Discussion and Conclusion:

As seen in the table and graph above, the P.caudatum and P. aurelia cultured separately

experience exponential growth until their carrying capacities are reached. Exponential growth is an

explosive growth in which the total number of potentially reproducing organisms increases with each

generation until limitations on resources cause the population to stop increasing (Brooker et al., 2008).

When a population size becomes stable, its carrying capacity has been reached (Brooker et al., 2008).

Intraspecific competition is present among the P. caudatum in Test Tube 1 and among the P. aurelia in

Test Tube 2 and places limit on the population growth of each. Intraspecific competition is defined as

competition between individuals of the same species (Brooker et al., 2008).
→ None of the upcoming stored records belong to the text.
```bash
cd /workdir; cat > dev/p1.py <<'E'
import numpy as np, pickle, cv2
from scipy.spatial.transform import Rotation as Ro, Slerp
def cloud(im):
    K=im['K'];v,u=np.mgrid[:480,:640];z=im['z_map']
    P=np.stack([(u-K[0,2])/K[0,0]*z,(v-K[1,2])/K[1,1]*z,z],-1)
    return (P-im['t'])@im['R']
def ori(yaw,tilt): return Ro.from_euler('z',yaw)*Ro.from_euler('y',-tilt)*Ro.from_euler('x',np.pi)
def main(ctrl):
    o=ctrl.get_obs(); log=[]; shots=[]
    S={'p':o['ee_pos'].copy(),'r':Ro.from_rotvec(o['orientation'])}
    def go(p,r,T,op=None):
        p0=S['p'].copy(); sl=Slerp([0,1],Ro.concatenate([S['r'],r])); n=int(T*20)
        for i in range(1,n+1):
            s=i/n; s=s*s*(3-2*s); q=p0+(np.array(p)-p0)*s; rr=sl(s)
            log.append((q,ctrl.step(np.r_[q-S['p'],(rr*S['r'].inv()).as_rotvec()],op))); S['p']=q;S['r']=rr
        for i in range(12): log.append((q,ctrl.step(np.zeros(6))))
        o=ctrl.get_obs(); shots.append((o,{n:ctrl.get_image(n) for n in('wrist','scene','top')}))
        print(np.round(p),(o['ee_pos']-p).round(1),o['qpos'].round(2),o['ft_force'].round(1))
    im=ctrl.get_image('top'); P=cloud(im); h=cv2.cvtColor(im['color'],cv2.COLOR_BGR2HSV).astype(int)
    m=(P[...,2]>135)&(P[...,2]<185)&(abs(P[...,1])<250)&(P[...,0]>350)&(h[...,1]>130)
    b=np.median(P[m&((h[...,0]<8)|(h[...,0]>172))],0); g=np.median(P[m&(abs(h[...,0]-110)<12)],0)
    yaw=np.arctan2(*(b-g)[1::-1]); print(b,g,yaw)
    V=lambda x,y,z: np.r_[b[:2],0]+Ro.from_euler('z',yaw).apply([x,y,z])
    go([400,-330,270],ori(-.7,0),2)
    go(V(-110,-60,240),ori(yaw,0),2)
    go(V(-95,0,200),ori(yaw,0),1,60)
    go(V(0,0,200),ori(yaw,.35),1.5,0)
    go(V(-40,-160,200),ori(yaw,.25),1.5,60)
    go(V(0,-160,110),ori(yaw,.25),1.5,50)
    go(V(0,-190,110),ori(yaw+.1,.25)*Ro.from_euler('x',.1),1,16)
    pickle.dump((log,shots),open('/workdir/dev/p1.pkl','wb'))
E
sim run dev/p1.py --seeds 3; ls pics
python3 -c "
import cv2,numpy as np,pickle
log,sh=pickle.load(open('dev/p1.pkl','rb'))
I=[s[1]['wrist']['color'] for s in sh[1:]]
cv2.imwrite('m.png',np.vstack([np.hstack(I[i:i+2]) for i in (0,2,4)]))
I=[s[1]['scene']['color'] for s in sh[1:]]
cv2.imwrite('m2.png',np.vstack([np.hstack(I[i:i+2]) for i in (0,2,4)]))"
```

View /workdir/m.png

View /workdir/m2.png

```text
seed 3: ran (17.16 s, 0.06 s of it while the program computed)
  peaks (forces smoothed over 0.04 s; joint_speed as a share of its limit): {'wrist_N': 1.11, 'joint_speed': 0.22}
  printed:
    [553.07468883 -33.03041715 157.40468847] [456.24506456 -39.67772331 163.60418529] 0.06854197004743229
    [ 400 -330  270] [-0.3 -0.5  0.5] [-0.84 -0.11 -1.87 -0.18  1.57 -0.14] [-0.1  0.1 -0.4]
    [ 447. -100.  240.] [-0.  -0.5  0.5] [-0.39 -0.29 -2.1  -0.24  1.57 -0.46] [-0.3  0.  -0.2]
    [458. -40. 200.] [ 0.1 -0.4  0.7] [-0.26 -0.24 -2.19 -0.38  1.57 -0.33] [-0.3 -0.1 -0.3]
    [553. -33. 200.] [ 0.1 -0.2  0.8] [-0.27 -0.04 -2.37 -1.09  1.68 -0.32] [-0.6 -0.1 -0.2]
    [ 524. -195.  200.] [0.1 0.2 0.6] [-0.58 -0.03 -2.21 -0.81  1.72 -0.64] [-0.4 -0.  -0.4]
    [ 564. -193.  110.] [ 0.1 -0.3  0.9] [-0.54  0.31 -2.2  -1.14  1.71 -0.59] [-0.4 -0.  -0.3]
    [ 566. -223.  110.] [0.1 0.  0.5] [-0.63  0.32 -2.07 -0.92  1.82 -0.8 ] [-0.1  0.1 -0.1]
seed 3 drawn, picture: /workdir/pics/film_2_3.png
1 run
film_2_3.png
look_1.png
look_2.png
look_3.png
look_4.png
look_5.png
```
Interspefic competition, defined as competition between individuals of different species, was

present between the P. caudatum and P. aurelia in Test Tube 3 of the experiment, resulting in the

extinction of P. caudatum in the sample. (Brooker et al.,2008). Competition occurs between species with

similar needs and habits when the population size becomes too large and resources become too scarce

(Crombie, 1947). When competition is present between species whose external conditions remain

constant, it is said that two species with the same needs and habits cannot survive in the same place due to

limiting resources (Crombie, 1947). The conditions for interspecific competition were present in the
experiement in Test Tube 3. Superiority of one species over another depends on that species adaptation to

the environment, including reproduction and survival rates, as well as interspecific interference, such as

consuming the same type of food (Crombie, 1947 pg 49). As previously stated, both species use bacteria

for food, but P. aurelia grows at a rate six times faster than P. caudatum, and can also better convert the

food it consumes into offspring (Brooker et al., 2008). “P. aurelia has two adavantages over P. caudatum:

the rate of geometric increase of the biomass of the former species is higher and it accumulates a greater

biomass than P. caudatum at the expense of the same amount of food (Crombie, 1947 pg 52).” As seen

in the experiement, initially the two species both increased in number; however, as the population grew, it

became too large for the food source to support, leading to the extinction of P. caudatum (Crombie, 1947

pg 52).

According to the results of the experiment, my hypothesis that the P. aurelia would outgrow the

P. caudatum, forcing it to extinction, proved correct due to the presence of intraspecific competiton

between the two species. The hypothesis could be tested further by adding or changing some of the

conditions of the experiment, such as the environment or the food source. Also, another Paramecium

species, such as P. bursaria (as Gause conducted) could have been added to the experiement to further

investigate competitive factors.


Brooker, R.J., Widmaier, E.P., Graham, L.E., and Stiling, P.D. 2008. Biology. 56:

1207-1208, 57: 1220, 1223-1224.

Crombie, A.C. 1947. Interspecific Competition. Journal of Animal Ecology Volume 16: 48-49, 52.